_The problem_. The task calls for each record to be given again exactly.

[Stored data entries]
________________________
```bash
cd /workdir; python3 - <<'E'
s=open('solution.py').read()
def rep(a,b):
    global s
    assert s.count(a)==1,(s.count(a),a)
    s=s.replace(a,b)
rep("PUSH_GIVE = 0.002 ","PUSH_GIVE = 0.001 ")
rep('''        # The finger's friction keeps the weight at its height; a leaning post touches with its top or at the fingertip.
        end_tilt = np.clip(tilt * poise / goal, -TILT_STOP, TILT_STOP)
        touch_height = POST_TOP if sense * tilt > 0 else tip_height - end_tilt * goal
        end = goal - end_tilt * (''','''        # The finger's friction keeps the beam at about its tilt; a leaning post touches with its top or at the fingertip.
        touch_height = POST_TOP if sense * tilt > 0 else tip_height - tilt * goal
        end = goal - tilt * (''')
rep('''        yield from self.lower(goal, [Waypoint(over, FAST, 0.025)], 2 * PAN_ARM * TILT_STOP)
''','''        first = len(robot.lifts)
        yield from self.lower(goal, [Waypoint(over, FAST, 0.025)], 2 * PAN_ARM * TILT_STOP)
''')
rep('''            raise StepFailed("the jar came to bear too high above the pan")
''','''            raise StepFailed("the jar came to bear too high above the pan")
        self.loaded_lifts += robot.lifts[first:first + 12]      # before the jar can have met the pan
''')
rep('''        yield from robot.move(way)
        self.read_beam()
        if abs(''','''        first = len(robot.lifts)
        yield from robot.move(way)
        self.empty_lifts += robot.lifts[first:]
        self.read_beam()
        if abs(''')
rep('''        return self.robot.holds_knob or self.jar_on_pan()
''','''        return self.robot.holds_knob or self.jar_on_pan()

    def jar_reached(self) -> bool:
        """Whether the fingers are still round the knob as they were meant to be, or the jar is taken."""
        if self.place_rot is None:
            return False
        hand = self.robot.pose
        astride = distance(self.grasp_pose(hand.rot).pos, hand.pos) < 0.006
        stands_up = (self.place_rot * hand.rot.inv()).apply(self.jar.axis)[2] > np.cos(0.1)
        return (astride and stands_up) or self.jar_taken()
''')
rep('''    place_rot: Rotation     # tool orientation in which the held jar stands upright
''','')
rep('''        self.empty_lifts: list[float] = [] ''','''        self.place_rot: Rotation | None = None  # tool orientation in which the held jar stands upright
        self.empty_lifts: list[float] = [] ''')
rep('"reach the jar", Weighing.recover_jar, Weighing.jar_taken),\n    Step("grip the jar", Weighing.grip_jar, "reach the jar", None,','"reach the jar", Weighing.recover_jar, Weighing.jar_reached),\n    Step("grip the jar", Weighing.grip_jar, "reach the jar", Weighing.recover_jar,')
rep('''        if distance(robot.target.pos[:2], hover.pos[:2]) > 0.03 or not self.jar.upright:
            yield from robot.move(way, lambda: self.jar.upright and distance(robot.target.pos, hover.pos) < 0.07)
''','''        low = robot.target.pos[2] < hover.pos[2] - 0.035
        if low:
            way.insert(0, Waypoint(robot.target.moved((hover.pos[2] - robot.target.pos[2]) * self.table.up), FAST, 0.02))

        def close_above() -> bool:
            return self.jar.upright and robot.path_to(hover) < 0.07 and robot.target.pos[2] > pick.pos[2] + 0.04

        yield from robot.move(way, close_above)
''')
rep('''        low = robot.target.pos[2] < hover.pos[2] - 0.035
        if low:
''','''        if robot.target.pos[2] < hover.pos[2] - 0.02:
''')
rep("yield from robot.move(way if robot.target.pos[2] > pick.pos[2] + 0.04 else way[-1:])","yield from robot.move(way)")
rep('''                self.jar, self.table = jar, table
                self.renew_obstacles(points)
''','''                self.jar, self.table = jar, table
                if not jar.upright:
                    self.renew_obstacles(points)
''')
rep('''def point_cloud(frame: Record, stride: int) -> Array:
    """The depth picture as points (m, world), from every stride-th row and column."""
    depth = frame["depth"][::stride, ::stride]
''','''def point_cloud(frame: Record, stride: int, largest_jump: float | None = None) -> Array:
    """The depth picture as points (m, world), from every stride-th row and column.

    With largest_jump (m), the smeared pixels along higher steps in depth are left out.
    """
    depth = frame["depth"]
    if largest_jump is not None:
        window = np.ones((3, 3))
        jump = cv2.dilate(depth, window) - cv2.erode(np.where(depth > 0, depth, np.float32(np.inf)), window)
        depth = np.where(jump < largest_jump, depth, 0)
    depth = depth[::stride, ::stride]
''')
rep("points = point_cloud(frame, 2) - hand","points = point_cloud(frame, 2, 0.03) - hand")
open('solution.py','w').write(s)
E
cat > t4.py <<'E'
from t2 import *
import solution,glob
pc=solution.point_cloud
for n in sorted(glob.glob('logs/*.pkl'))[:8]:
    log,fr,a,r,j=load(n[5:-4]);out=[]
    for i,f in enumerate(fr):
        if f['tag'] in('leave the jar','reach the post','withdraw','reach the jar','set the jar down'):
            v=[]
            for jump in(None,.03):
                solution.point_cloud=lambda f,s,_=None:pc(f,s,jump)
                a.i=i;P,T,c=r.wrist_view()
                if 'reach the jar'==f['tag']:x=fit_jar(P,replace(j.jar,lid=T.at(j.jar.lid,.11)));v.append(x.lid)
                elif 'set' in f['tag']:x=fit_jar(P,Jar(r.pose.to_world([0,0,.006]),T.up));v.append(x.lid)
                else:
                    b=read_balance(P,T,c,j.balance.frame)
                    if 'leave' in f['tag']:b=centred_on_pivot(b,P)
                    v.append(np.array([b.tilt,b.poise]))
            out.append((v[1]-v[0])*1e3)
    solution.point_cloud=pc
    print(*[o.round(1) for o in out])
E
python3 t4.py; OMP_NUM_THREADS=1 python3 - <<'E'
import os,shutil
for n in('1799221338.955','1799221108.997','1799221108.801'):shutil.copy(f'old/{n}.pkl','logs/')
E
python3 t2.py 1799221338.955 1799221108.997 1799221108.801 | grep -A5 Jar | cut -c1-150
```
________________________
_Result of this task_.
```bash
cd /workdir; python3 - <<'E'
s=open('solution.py').read()
def rep(a,b):
    global s
    assert s.count(a)==1,(s.count(a),a)
    s=s.replace(a,b)
rep("PUSH_GIVE = 0.002 ","PUSH_GIVE = 0.001 ")
rep('''        # The finger's friction keeps the weight at its height; a leaning post touches with its top or at the fingertip.
        end_tilt = np.clip(tilt * poise / goal, -TILT_STOP, TILT_STOP)
        touch_height = POST_TOP if sense * tilt > 0 else tip_height - end_tilt * goal
        end = goal - end_tilt * (''','''        # The finger's friction keeps the beam at about its tilt; a leaning post touches with its top or at the fingertip.
        touch_height = POST_TOP if sense * tilt > 0 else tip_height - tilt * goal
        end = goal - tilt * (''')
rep('''        yield from self.lower(goal, [Waypoint(over, FAST, 0.025)], 2 * PAN_ARM * TILT_STOP)
''','''        first = len(robot.lifts)
        yield from self.lower(goal, [Waypoint(over, FAST, 0.025)], 2 * PAN_ARM * TILT_STOP)
''')
rep('''            raise StepFailed("the jar came to bear too high above the pan")
''','''            raise StepFailed("the jar came to bear too high above the pan")
        self.loaded_lifts += robot.lifts[first:first + 12]      # before the jar can have met the pan
''')
rep('''        yield from robot.move(way)
        self.read_beam()
        if abs(''','''        first = len(robot.lifts)
        yield from robot.move(way)
        self.empty_lifts += robot.lifts[first:]
        self.read_beam()
        if abs(''')
rep('''        return self.robot.holds_knob or self.jar_on_pan()
''','''        return self.robot.holds_knob or self.jar_on_pan()

    def jar_reached(self) -> bool:
        """Whether the fingers are still round the knob as they were meant to be, or the jar is taken."""
        if self.place_rot is None:
            return False
        hand = self.robot.pose
        astride = distance(self.grasp_pose(hand.rot).pos, hand.pos) < 0.006
        stands_up = (self.place_rot * hand.rot.inv()).apply(self.jar.axis)[2] > np.cos(0.1)
        return (astride and stands_up) or self.jar_taken()
''')
rep('''    place_rot: Rotation     # tool orientation in which the held jar stands upright
''','')
rep('''        self.empty_lifts: list[float] = [] ''','''        self.place_rot: Rotation | None = None  # tool orientation in which the held jar stands upright
        self.empty_lifts: list[float] = [] ''')
rep('"reach the jar", Weighing.recover_jar, Weighing.jar_taken),\n    Step("grip the jar", Weighing.grip_jar, "reach the jar", None,','"reach the jar", Weighing.recover_jar, Weighing.jar_reached),\n    Step("grip the jar", Weighing.grip_jar, "reach the jar", Weighing.recover_jar,')
rep('''        if distance(robot.target.pos[:2], hover.pos[:2]) > 0.03 or not self.jar.upright:
            yield from robot.move(way, lambda: self.jar.upright and distance(robot.target.pos, hover.pos) < 0.07)
''','''        low = robot.target.pos[2] < hover.pos[2] - 0.035
        if low:
            way.insert(0, Waypoint(robot.target.moved((hover.pos[2] - robot.target.pos[2]) * self.table.up), FAST, 0.02))

        def close_above() -> bool:
            return self.jar.upright and robot.path_to(hover) < 0.07 and robot.target.pos[2] > pick.pos[2] + 0.04

        yield from robot.move(way, close_above)
''')
rep('''        low = robot.target.pos[2] < hover.pos[2] - 0.035
        if low:
''','''        if robot.target.pos[2] < hover.pos[2] - 0.02:
''')
rep("yield from robot.move(way if robot.target.pos[2] > pick.pos[2] + 0.04 else way[-1:])","yield from robot.move(way)")
rep('''                self.jar, self.table = jar, table
                self.renew_obstacles(points)
''','''                self.jar, self.table = jar, table
                if not jar.upright:
                    self.renew_obstacles(points)
''')
rep('''def point_cloud(frame: Record, stride: int) -> Array:
    """The depth picture as points (m, world), from every stride-th row and column."""
    depth = frame["depth"][::stride, ::stride]
''','''def point_cloud(frame: Record, stride: int, largest_jump: float | None = None) -> Array:
    """The depth picture as points (m, world), from every stride-th row and column.

    With largest_jump (m), the smeared pixels along higher steps in depth are left out.
    """
    depth = frame["depth"]
    if largest_jump is not None:
        window = np.ones((3, 3))
        jump = cv2.dilate(depth, window) - cv2.erode(np.where(depth > 0, depth, np.float32(np.inf)), window)
        depth = np.where(jump < largest_jump, depth, 0)
    depth = depth[::stride, ::stride]
''')
rep("points = point_cloud(frame, 2) - hand","points = point_cloud(frame, 2, 0.03) - hand")
open('solution.py','w').write(s)
E
cat > t4.py <<'E'
from t2 import *
import solution,glob
pc=solution.point_cloud
for n in sorted(glob.glob('logs/*.pkl'))[:8]:
    log,fr,a,r,j=load(n[5:-4]);out=[]
    for i,f in enumerate(fr):
        if f['tag'] in('leave the jar','reach the post','withdraw','reach the jar','set the jar down'):
            v=[]
            for jump in(None,.03):
                solution.point_cloud=lambda f,s,_=None:pc(f,s,jump)
                a.i=i;P,T,c=r.wrist_view()
                if 'reach the jar'==f['tag']:x=fit_jar(P,replace(j.jar,lid=T.at(j.jar.lid,.11)));v.append(x.lid)
                elif 'set' in f['tag']:x=fit_jar(P,Jar(r.pose.to_world([0,0,.006]),T.up));v.append(x.lid)
                else:
                    b=read_balance(P,T,c,j.balance.frame)
                    if 'leave' in f['tag']:b=centred_on_pivot(b,P)
                    v.append(np.array([b.tilt,b.poise]))
            out.append((v[1]-v[0])*1e3)
    solution.point_cloud=pc
    print(*[o.round(1) for o in out])
E
python3 t4.py; OMP_NUM_THREADS=1 python3 - <<'E'
import os,shutil
for n in('1799221338.955','1799221108.997','1799221108.801'):shutil.copy(f'old/{n}.pkl','logs/')
E
python3 t2.py 1799221338.955 1799221108.997 1799221108.801 | grep -A5 Jar | cut -c1-150
```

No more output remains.